The author argues that tenderness and benevolence are fundamental traits of women, treating affection as the most conspicuous feminine quality while acknowledging other putative traits such as taste for ornament, gaiety, impulsiveness, and variability. The essay outlines the pleasures derived from attachment—love, friendship, gratitude, and general charity—and supports its claims with anecdotal evidence drawn from travel narratives and scriptural exemplars, showing repeated instances of female hospitality, pity, and self-sacrifice across cultures.
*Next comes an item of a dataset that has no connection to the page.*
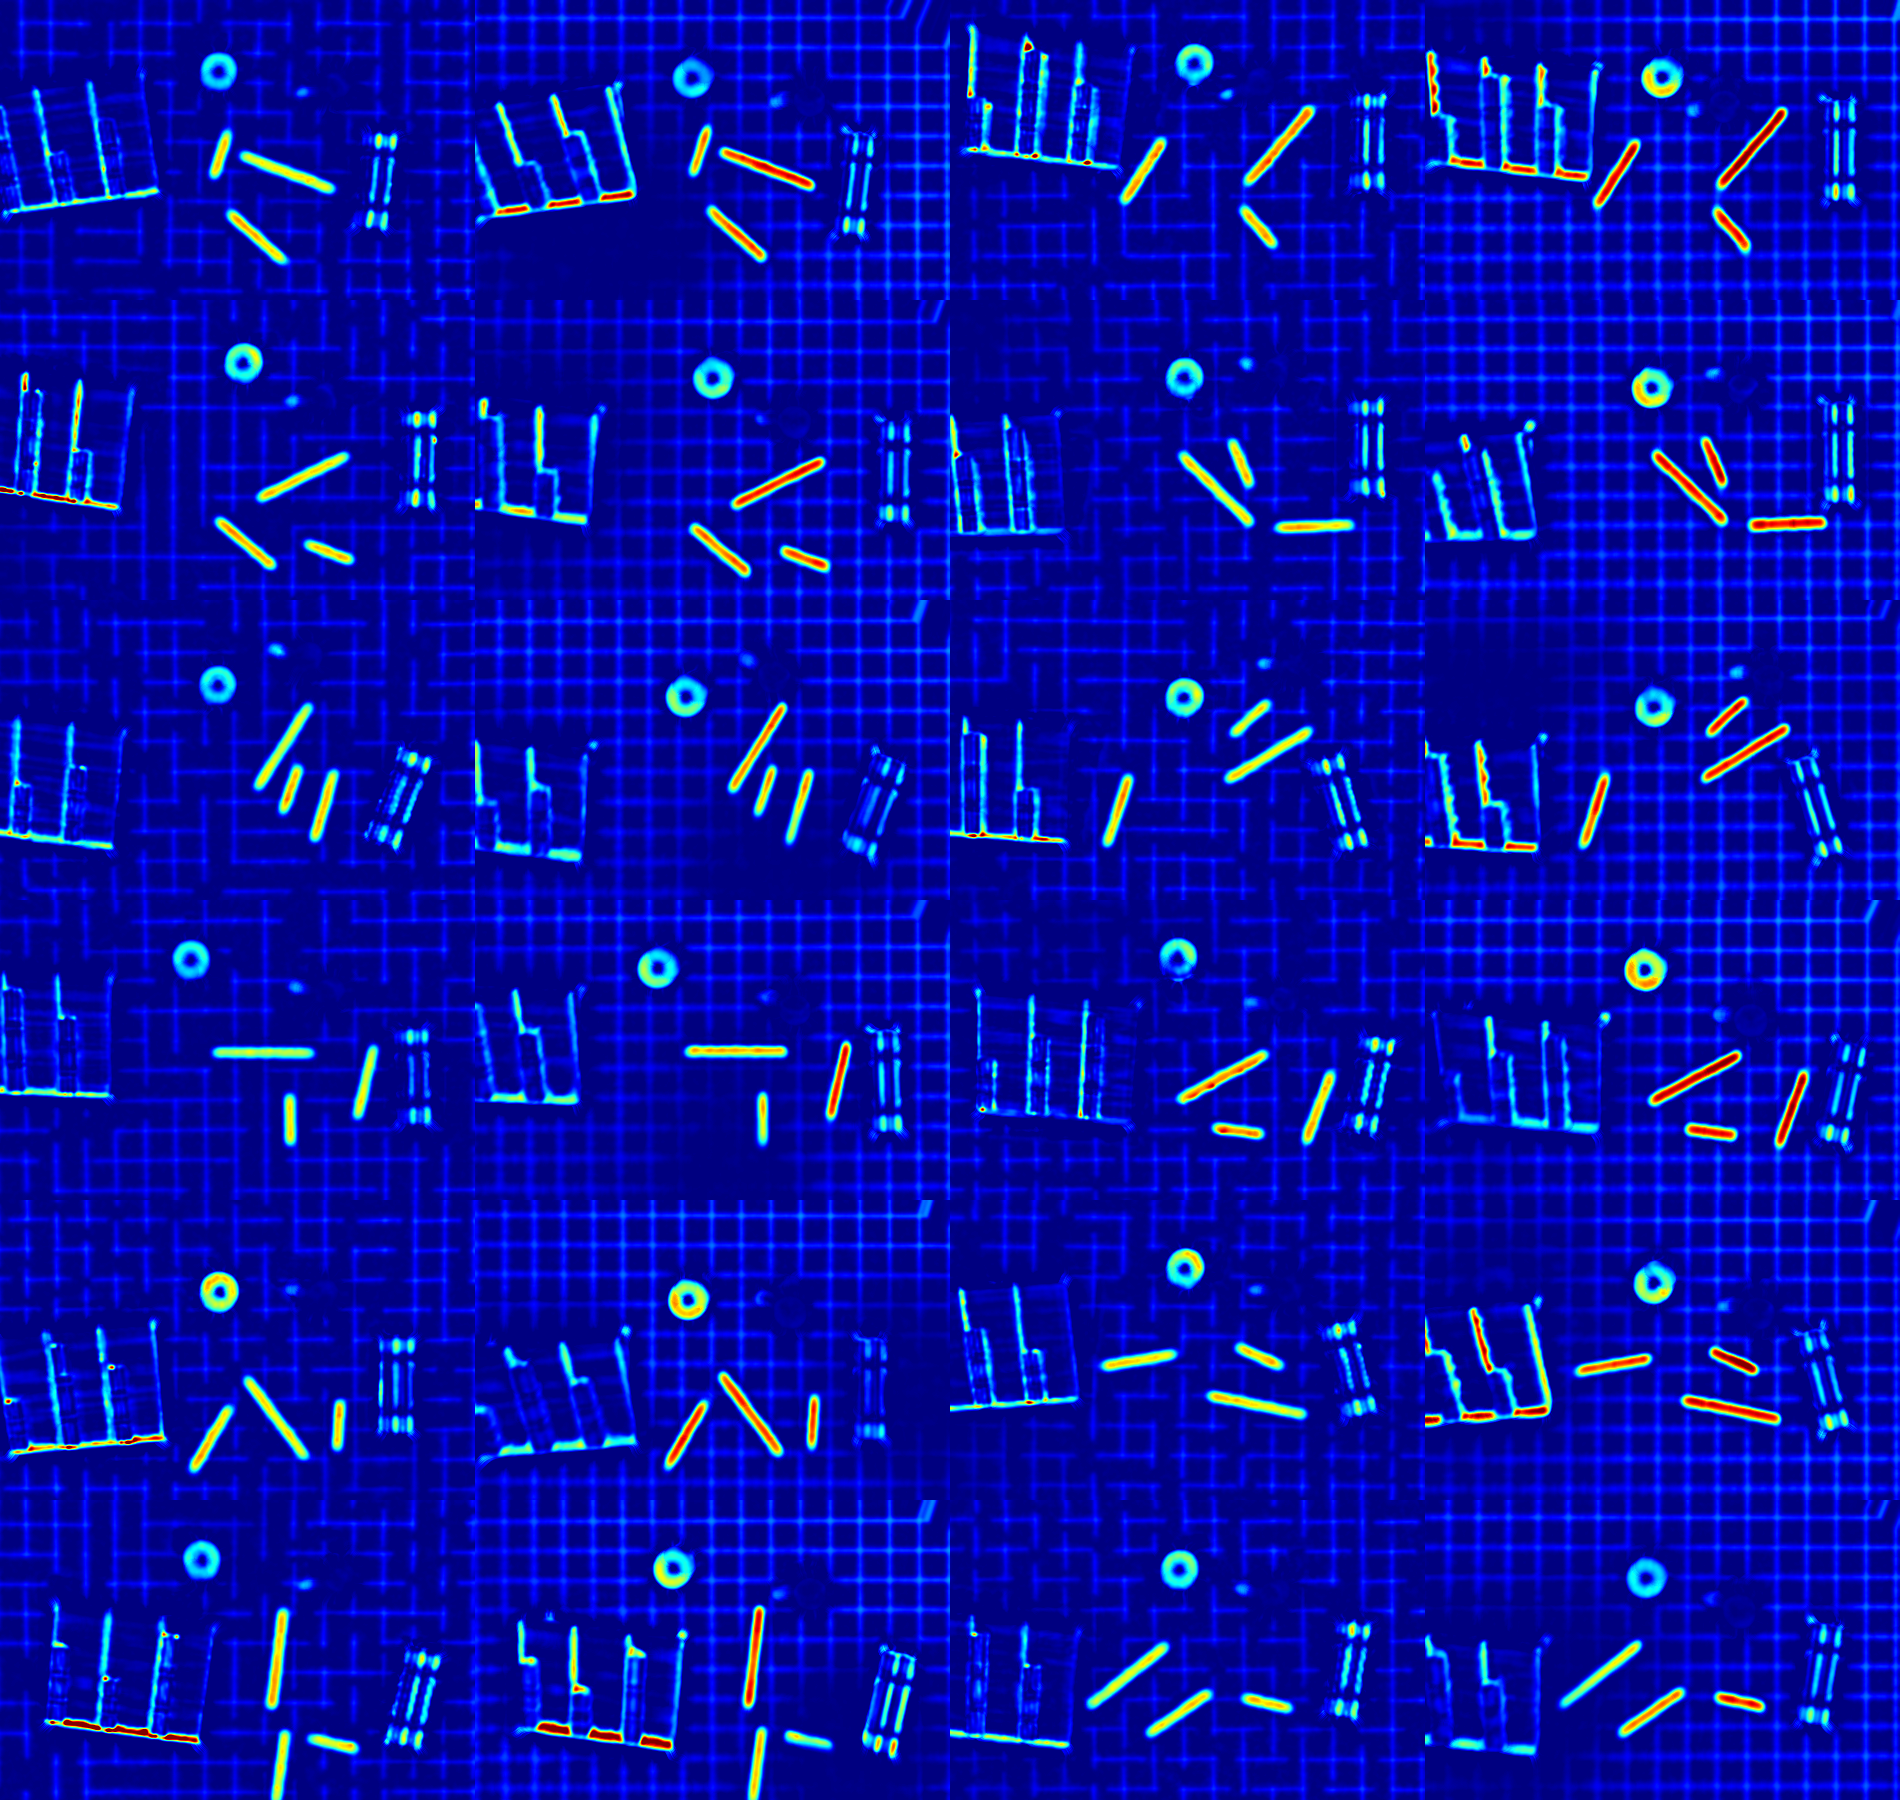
The work combines moral reflection with illustrative stories to emphasize affection's constancy and social value.

FEMALE AFFECTION.

THE PLEASURES OF AFFECTION.

The pleasures of the affections are Love, Friendship, Gratitude, and general Benevolence.

“For the pleasures of the affections,” says Lord Bacon, “we must resort to the poets, for there affection is on her throne, there we may find her painted forth to the life.”

Instead of referring us to the poets, he might, according to his own admonitions, have referred us to the certain mode of discovering truth, by observing facts around us, and particularly by observing the nature sought, where it is most conspicuous.

In searching, for any nature, observe it, he says, where it is most conspicuous; as, in inquiring into the nature of flame, observe the sudden ignition and expansion of gas—these are what he calls “glaring instances.”

The glaring instance of affection is Female Affection; there indeed she is on her throne, there we may find her painted forth to the life. It is the nature of woman to be affectionate.